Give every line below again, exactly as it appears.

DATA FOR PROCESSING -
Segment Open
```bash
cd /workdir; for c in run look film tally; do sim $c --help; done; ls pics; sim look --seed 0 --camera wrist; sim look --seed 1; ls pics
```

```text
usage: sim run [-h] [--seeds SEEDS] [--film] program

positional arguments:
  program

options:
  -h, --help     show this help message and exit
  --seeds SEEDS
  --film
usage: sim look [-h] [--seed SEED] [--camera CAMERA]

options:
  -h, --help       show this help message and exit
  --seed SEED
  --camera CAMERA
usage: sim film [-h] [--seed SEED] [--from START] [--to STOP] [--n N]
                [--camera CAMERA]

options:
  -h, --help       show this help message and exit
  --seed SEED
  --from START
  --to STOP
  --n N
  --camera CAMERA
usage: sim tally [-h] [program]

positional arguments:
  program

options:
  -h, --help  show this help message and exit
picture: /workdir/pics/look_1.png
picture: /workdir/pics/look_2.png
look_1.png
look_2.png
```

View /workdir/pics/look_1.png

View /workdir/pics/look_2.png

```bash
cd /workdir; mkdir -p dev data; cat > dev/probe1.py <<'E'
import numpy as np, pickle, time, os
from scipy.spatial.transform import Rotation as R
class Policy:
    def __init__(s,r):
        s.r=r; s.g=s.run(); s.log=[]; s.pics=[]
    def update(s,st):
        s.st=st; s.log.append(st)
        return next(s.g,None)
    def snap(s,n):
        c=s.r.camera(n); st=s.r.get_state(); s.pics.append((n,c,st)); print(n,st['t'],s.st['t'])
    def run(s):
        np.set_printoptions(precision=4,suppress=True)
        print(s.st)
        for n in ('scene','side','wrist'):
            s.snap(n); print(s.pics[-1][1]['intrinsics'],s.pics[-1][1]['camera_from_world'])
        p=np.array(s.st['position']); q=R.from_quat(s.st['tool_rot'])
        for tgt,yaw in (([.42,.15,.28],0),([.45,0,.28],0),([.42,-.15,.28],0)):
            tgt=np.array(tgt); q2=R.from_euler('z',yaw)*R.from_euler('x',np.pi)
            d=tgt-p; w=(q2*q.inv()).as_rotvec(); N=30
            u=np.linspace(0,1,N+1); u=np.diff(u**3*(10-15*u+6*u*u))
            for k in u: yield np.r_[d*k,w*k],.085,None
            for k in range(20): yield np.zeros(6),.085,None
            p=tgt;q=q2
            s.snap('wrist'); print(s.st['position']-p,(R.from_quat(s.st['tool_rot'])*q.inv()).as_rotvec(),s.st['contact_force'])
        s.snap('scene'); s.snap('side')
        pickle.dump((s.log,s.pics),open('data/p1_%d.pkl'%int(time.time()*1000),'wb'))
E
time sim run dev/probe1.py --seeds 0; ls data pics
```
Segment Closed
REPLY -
```bash
cd /workdir; for c in run look film tally; do sim $c --help; done; ls pics; sim look --seed 0 --camera wrist; sim look --seed 1; ls pics
```

```text
usage: sim run [-h] [--seeds SEEDS] [--film] program

positional arguments:
  program

options:
  -h, --help     show this help message and exit
  --seeds SEEDS
  --film
usage: sim look [-h] [--seed SEED] [--camera CAMERA]

options:
  -h, --help       show this help message and exit
  --seed SEED
  --camera CAMERA
usage: sim film [-h] [--seed SEED] [--from START] [--to STOP] [--n N]
                [--camera CAMERA]

options:
  -h, --help       show this help message and exit
  --seed SEED
  --from START
  --to STOP
  --n N
  --camera CAMERA
usage: sim tally [-h] [program]

positional arguments:
  program

options:
  -h, --help  show this help message and exit
picture: /workdir/pics/look_1.png
picture: /workdir/pics/look_2.png
look_1.png
look_2.png
```

View /workdir/pics/look_1.png

View /workdir/pics/look_2.png

```bash
cd /workdir; mkdir -p dev data; cat > dev/probe1.py <<'E'
import numpy as np, pickle, time, os
from scipy.spatial.transform import Rotation as R
class Policy:
    def __init__(s,r):
        s.r=r; s.g=s.run(); s.log=[]; s.pics=[]
    def update(s,st):
        s.st=st; s.log.append(st)
        return next(s.g,None)
    def snap(s,n):
        c=s.r.camera(n); st=s.r.get_state(); s.pics.append((n,c,st)); print(n,st['t'],s.st['t'])
    def run(s):
        np.set_printoptions(precision=4,suppress=True)
        print(s.st)
        for n in ('scene','side','wrist'):
            s.snap(n); print(s.pics[-1][1]['intrinsics'],s.pics[-1][1]['camera_from_world'])
        p=np.array(s.st['position']); q=R.from_quat(s.st['tool_rot'])
        for tgt,yaw in (([.42,.15,.28],0),([.45,0,.28],0),([.42,-.15,.28],0)):
            tgt=np.array(tgt); q2=R.from_euler('z',yaw)*R.from_euler('x',np.pi)
            d=tgt-p; w=(q2*q.inv()).as_rotvec(); N=30
            u=np.linspace(0,1,N+1); u=np.diff(u**3*(10-15*u+6*u*u))
            for k in u: yield np.r_[d*k,w*k],.085,None
            for k in range(20): yield np.zeros(6),.085,None
            p=tgt;q=q2
            s.snap('wrist'); print(s.st['position']-p,(R.from_quat(s.st['tool_rot'])*q.inv()).as_rotvec(),s.st['contact_force'])
        s.snap('scene'); s.snap('side')
        pickle.dump((s.log,s.pics),open('data/p1_%d.pkl'%int(time.time()*1000),'wb'))
E
time sim run dev/probe1.py --seeds 0; ls data pics
```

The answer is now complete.